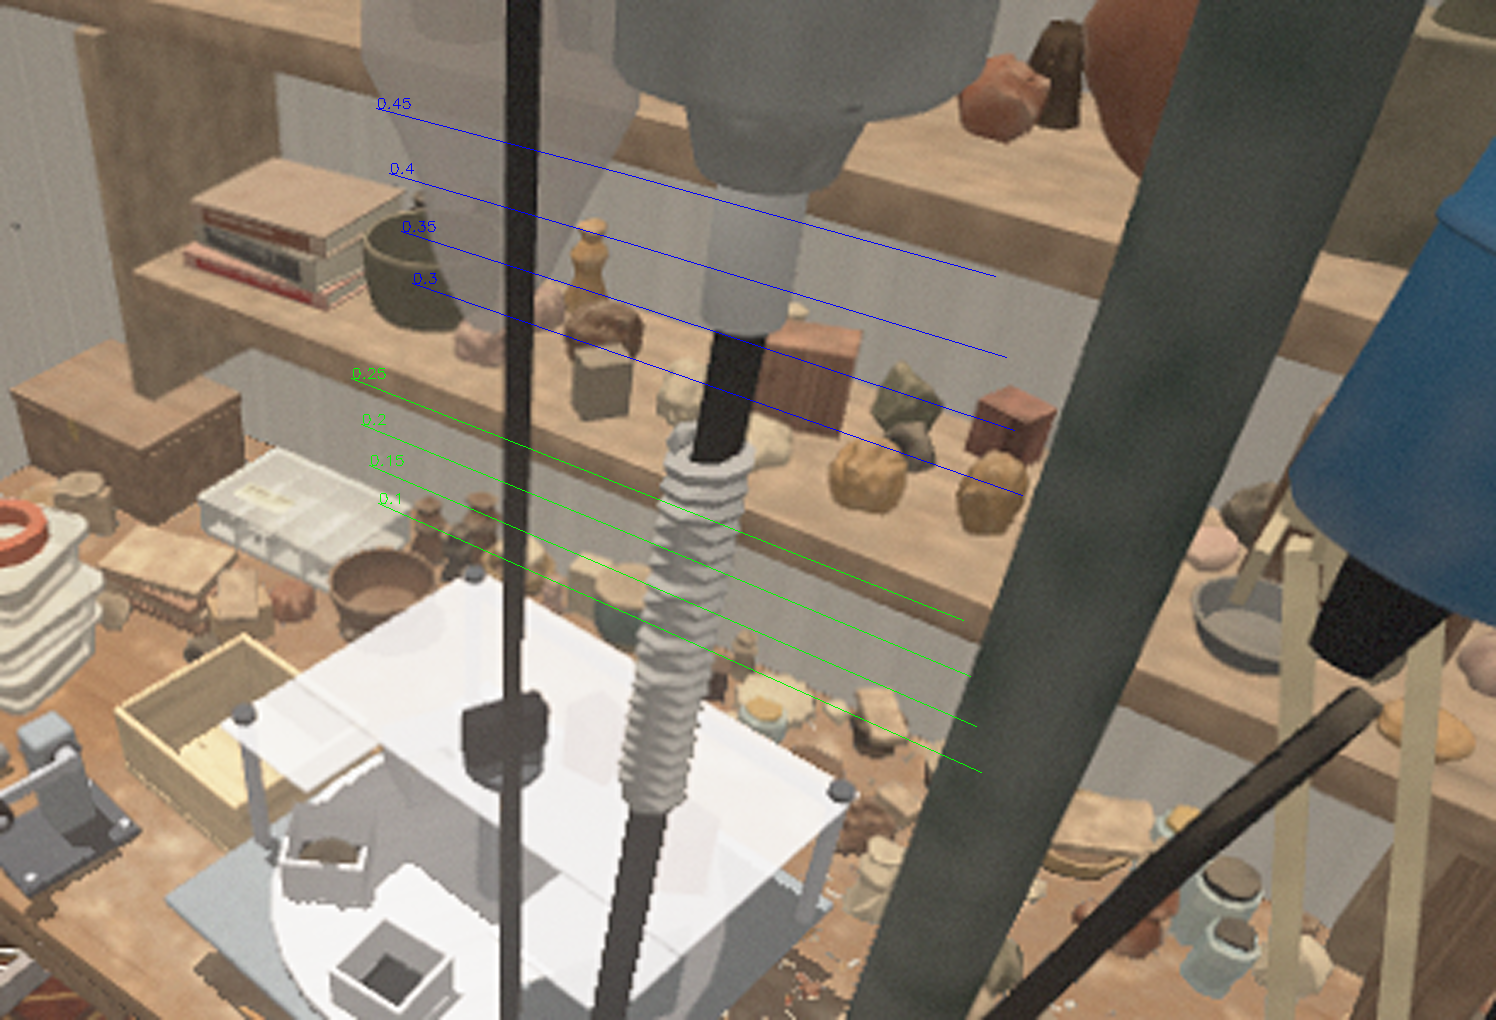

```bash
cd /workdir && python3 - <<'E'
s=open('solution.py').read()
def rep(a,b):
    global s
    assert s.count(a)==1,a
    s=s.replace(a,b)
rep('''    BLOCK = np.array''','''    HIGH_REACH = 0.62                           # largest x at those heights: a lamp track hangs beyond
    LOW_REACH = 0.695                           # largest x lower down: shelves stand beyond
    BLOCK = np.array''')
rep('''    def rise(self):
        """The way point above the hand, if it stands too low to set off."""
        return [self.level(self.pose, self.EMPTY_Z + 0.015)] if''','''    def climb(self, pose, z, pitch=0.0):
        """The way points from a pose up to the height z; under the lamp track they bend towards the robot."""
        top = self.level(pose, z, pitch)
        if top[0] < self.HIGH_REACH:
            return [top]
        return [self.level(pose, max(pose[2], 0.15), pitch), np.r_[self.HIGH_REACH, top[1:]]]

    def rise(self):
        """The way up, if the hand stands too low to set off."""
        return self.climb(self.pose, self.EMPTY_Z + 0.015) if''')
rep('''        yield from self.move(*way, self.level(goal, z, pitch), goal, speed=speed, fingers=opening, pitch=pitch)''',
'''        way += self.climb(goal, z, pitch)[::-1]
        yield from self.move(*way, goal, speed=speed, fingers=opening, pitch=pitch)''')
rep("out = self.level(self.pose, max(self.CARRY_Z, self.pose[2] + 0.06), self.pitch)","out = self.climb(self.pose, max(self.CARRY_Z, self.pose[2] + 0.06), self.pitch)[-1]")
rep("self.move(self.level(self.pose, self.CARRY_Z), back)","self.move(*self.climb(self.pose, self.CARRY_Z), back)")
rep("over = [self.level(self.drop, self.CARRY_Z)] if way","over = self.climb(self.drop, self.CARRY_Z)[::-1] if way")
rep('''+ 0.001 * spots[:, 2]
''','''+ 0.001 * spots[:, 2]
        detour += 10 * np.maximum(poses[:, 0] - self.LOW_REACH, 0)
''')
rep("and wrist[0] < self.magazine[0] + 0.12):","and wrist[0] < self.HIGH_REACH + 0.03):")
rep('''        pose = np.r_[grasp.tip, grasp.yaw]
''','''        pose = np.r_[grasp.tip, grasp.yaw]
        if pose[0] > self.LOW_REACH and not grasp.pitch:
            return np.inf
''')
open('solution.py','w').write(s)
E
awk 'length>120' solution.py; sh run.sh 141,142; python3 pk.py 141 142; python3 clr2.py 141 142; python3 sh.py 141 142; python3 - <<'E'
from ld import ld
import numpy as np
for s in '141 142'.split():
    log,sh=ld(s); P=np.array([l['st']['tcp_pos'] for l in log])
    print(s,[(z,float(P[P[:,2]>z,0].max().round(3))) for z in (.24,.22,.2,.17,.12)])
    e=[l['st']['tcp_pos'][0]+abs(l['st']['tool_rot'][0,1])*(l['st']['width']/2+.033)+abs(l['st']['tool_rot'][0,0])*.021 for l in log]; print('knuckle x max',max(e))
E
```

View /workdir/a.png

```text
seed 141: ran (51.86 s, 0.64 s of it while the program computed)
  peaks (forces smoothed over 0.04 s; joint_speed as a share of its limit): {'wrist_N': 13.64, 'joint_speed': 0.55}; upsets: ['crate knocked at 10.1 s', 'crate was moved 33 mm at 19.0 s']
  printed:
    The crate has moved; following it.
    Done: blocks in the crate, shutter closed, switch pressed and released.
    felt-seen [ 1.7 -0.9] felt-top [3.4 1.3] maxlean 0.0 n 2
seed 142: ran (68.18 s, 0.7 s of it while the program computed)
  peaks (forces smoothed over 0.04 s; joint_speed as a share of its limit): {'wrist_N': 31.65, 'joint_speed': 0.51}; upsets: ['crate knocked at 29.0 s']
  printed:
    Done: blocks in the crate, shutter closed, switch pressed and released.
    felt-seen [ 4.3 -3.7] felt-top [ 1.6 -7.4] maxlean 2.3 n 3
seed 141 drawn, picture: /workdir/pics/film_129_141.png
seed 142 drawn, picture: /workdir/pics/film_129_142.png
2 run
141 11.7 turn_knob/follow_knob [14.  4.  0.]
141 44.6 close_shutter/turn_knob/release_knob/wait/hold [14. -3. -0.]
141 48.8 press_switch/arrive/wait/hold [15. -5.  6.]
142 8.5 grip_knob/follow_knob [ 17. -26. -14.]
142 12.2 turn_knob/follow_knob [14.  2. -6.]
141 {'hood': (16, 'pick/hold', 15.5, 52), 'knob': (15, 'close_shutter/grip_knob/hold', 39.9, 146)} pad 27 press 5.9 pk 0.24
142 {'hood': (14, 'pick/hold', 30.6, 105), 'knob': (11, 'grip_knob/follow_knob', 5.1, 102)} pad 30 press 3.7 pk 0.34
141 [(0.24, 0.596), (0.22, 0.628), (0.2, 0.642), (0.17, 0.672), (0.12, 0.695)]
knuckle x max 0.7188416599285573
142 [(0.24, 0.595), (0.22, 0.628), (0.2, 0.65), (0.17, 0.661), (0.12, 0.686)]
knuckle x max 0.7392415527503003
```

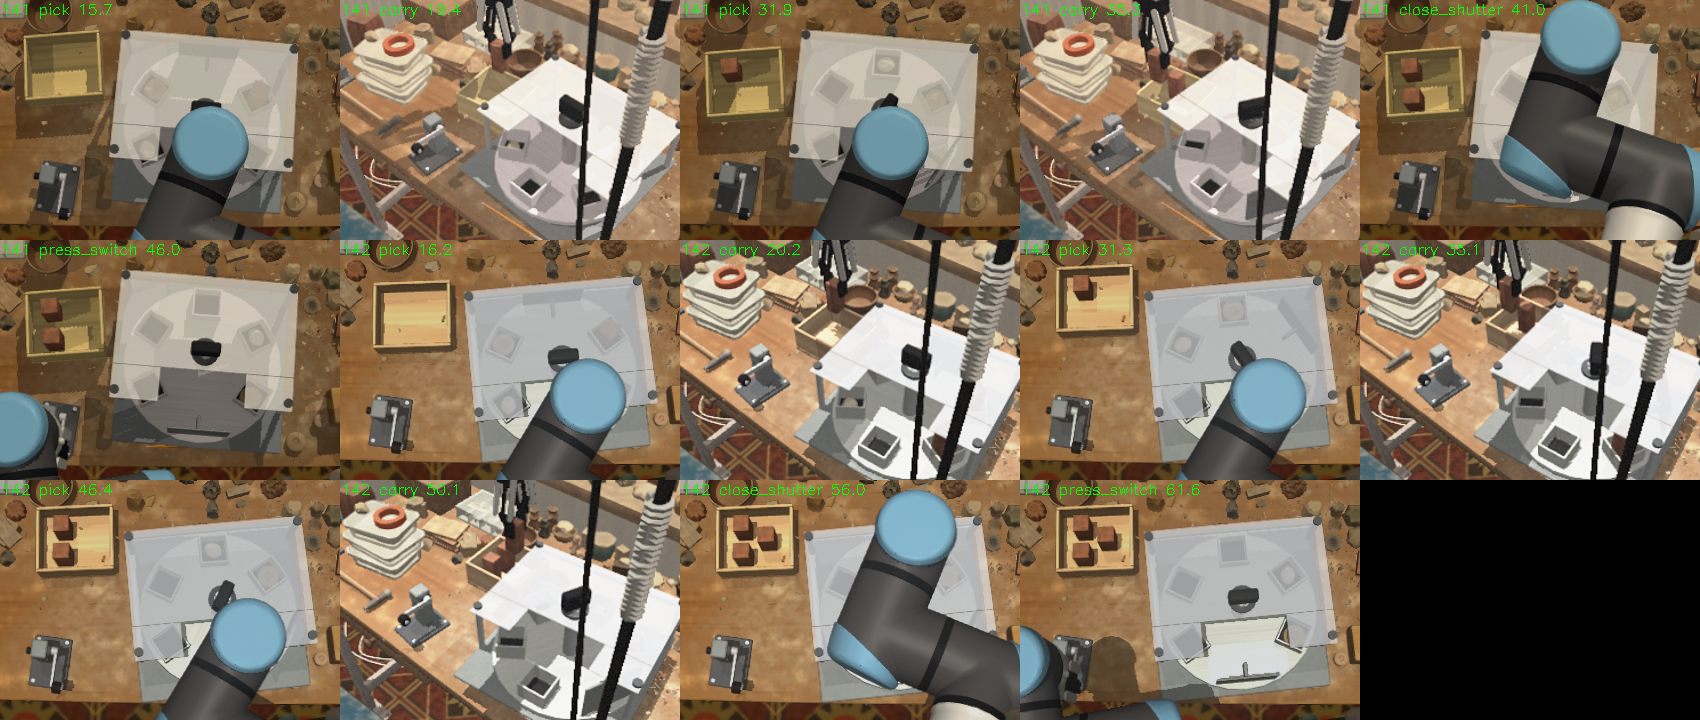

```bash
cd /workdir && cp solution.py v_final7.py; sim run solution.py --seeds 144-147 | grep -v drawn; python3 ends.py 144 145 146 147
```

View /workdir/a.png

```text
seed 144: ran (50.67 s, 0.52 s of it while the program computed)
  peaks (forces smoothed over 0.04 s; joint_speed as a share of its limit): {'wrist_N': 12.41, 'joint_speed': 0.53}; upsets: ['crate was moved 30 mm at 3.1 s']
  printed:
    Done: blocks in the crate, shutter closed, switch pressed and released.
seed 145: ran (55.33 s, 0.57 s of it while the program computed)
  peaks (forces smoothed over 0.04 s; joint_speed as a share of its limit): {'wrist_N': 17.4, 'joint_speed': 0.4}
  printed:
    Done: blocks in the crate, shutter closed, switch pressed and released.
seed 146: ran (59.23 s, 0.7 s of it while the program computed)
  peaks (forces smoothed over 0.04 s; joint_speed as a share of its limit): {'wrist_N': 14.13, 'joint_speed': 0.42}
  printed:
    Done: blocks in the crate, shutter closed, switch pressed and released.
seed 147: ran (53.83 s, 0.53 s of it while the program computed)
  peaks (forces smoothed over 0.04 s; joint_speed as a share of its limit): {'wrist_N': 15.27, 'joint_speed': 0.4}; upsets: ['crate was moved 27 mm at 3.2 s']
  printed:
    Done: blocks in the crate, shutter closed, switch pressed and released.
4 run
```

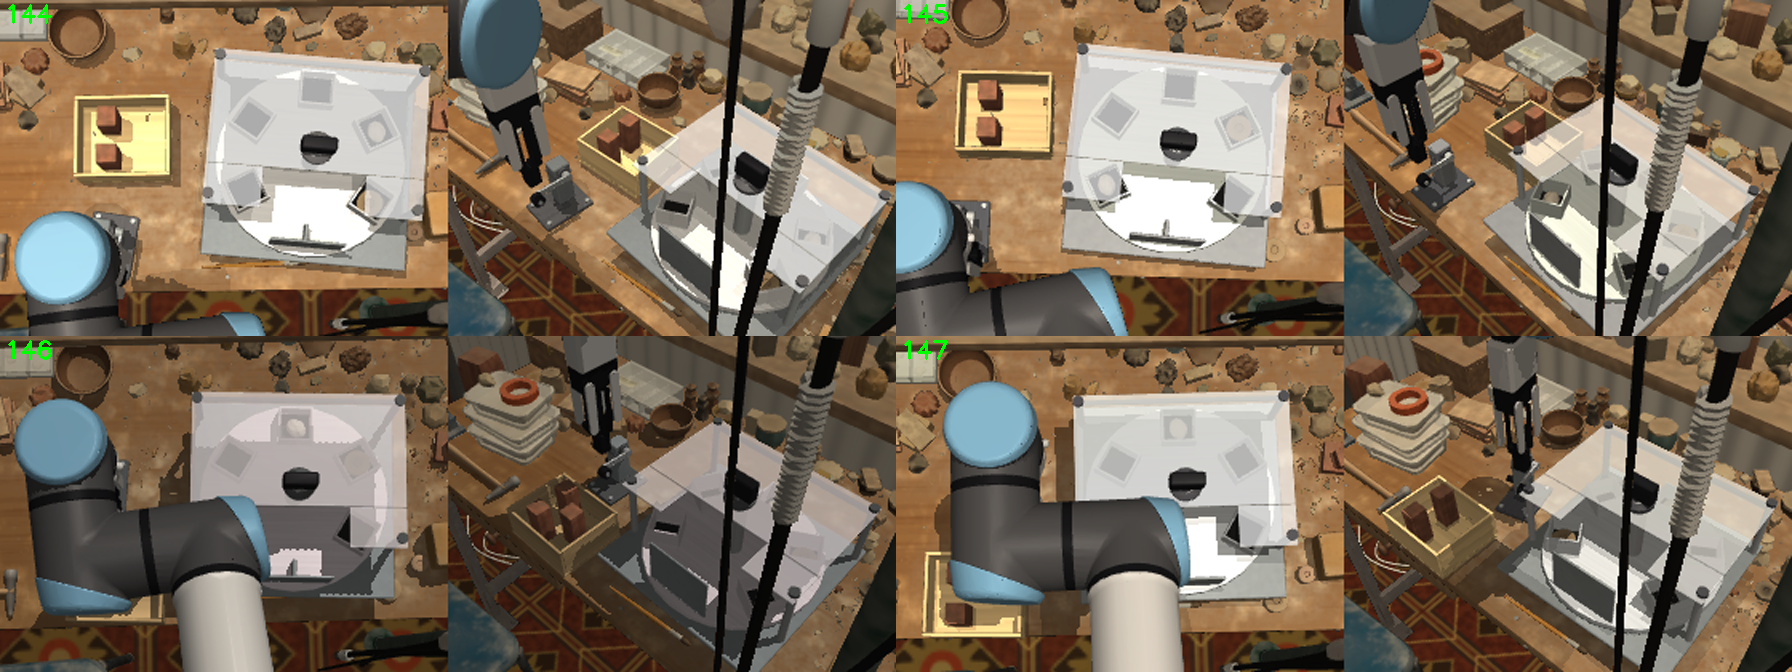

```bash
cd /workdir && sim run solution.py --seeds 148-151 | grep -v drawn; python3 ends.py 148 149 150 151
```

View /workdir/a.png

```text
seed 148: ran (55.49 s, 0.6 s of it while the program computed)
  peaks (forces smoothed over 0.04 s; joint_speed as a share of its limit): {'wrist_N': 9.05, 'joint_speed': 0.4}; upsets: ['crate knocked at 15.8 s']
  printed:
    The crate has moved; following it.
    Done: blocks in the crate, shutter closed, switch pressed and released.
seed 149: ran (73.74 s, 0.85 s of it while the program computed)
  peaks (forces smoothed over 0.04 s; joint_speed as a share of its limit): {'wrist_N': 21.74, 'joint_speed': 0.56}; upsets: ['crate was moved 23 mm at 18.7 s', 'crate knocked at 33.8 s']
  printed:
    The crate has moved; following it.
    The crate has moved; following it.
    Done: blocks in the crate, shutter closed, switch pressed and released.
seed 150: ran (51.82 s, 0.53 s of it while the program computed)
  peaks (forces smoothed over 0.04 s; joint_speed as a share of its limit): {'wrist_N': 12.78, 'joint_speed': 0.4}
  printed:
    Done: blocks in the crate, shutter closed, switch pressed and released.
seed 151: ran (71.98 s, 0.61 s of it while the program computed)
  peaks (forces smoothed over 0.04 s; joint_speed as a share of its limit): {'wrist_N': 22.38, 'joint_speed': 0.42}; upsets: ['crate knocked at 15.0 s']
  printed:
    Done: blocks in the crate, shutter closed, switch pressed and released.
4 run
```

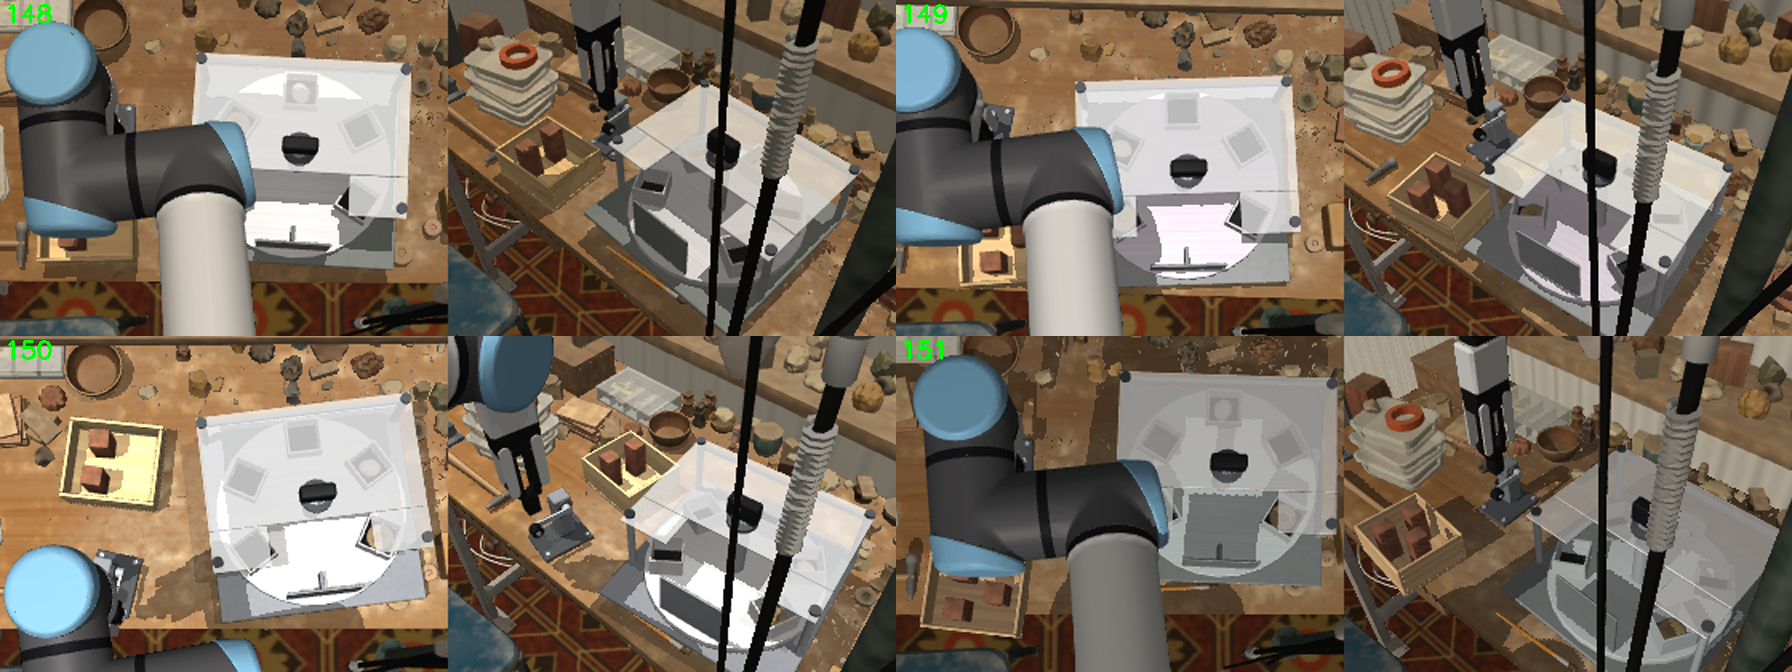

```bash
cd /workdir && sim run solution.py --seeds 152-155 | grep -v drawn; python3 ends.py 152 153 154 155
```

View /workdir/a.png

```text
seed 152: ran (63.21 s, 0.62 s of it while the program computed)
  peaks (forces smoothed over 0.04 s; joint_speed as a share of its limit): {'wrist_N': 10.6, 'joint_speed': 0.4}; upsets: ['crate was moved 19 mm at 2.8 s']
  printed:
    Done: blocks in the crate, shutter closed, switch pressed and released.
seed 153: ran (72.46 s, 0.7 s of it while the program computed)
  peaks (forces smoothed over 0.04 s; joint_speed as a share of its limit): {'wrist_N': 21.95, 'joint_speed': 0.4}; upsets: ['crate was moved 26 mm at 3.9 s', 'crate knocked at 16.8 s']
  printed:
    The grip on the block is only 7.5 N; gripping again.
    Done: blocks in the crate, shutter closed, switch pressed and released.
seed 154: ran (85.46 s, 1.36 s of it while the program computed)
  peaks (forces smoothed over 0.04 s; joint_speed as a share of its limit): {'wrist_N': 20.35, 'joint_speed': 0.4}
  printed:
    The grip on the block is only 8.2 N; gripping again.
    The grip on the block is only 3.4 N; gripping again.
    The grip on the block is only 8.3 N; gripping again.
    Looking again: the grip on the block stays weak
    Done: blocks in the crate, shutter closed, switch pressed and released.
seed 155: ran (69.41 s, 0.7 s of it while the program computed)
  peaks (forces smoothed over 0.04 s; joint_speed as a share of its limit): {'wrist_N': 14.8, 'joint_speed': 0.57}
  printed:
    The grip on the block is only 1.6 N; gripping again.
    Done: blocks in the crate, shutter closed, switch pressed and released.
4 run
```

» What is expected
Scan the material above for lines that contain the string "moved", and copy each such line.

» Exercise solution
  peaks (forces smoothed over 0.04 s; joint_speed as a share of its limit): {'wrist_N': 13.64, 'joint_speed': 0.55}; upsets: ['crate knocked at 10.1 s', 'crate was moved 33 mm at 19.0 s']
    The crate has moved; following it.
  peaks (forces smoothed over 0.04 s; joint_speed as a share of its limit): {'wrist_N': 12.41, 'joint_speed': 0.53}; upsets: ['crate was moved 30 mm at 3.1 s']
  peaks (forces smoothed over 0.04 s; joint_speed as a share of its limit): {'wrist_N': 15.27, 'joint_speed': 0.4}; upsets: ['crate was moved 27 mm at 3.2 s']
    The crate has moved; following it.
  peaks (forces smoothed over 0.04 s; joint_speed as a share of its limit): {'wrist_N': 21.74, 'joint_speed': 0.56}; upsets: ['crate was moved 23 mm at 18.7 s', 'crate knocked at 33.8 s']
    The crate has moved; following it.
    The crate has moved; following it.
  peaks (forces smoothed over 0.04 s; joint_speed as a share of its limit): {'wrist_N': 10.6, 'joint_speed': 0.4}; upsets: ['crate was moved 19 mm at 2.8 s']
  peaks (forces smoothed over 0.04 s; joint_speed as a share of its limit): {'wrist_N': 21.95, 'joint_speed': 0.4}; upsets: ['crate was moved 26 mm at 3.9 s', 'crate knocked at 16.8 s']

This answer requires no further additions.